Wij gebruiken geen zilverkleurige of zwarte vullingen.

De stopknop

Sinds kort gebruiken we een stopknop tijdens het vullen van gaatjes. Zo kunt u de tandarts laten stoppen, wanneer u dat wilt. De tandarts stopt dan meteen. Op deze manier behoudt u zelf de controle over de behandeling.

Vullingen vervangen

Soms moeten vullingen vervangen worden, bijvoorbeeld als ze schade hebben opgelopen. Ook door slijtage kan het soms zo zijn dat een vulling beter vervangen kan worden. De tandarts kijkt tijdens de controle welke vullingen aan vervanging toe zijn. Wij overleggen uiteraard altijd eerst met u voor we de vulling daadwerkelijk gaan vervangen.

Gaatjes melktanden

Ook kinderen kunnen gaatjes krijgen. Het melkgebit maakt dan op termijn plaats voor blijvende tanden en kiezen, maar de pijn in een melktand is net zo erg als in een blijvende tand. Daarom is het in veel gevallen beter om het gaatje te vullen voor er pijn ontstaat of andere problemen.

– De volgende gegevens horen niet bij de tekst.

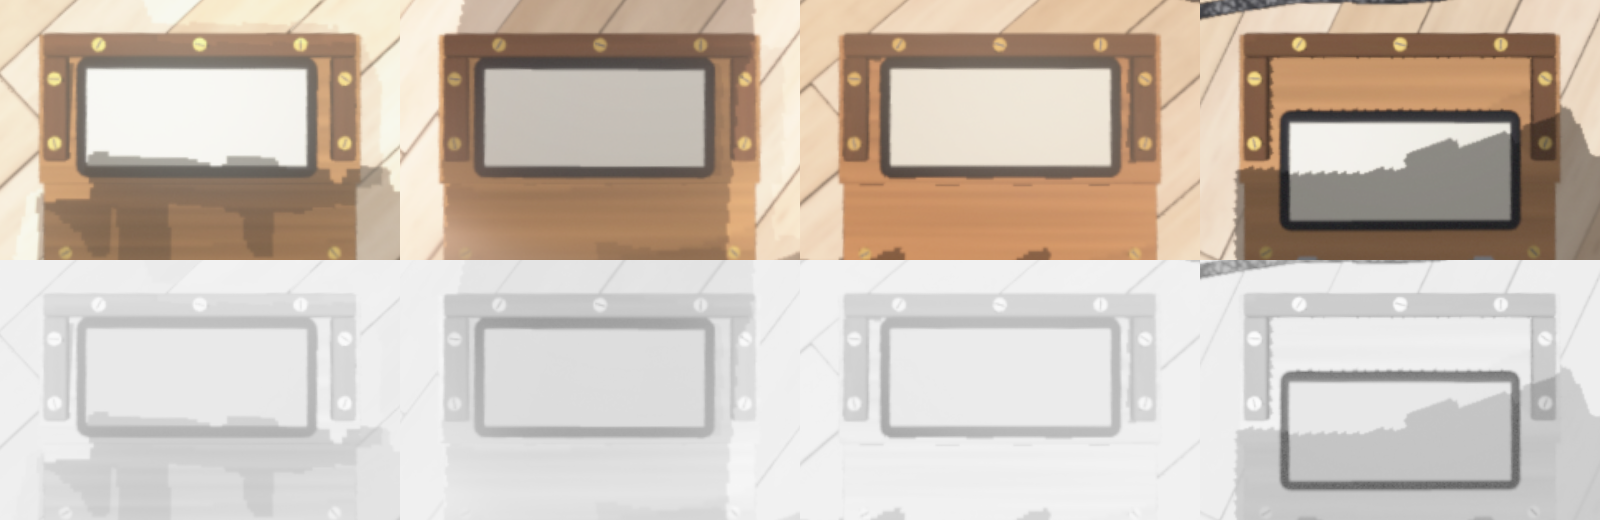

Kinderen kunnen de tandarts eng vinden. Zeker als ze voor het eerst een gaatje laten vullen. Daarom gebruiken wij de boor nooit langer dan vier tellen. Onze tandarts telt daarbij hardop, zodat kinderen weten wanneer de tandarts stopt met boren. Soms moet er dan wel meerdere keren vier tellen worden geboord. Na het boren worden de gaatjes gevuld met snel uithardend vulmateriaal, zodat de kinderen zo snel mogelijk weer klaar zijn.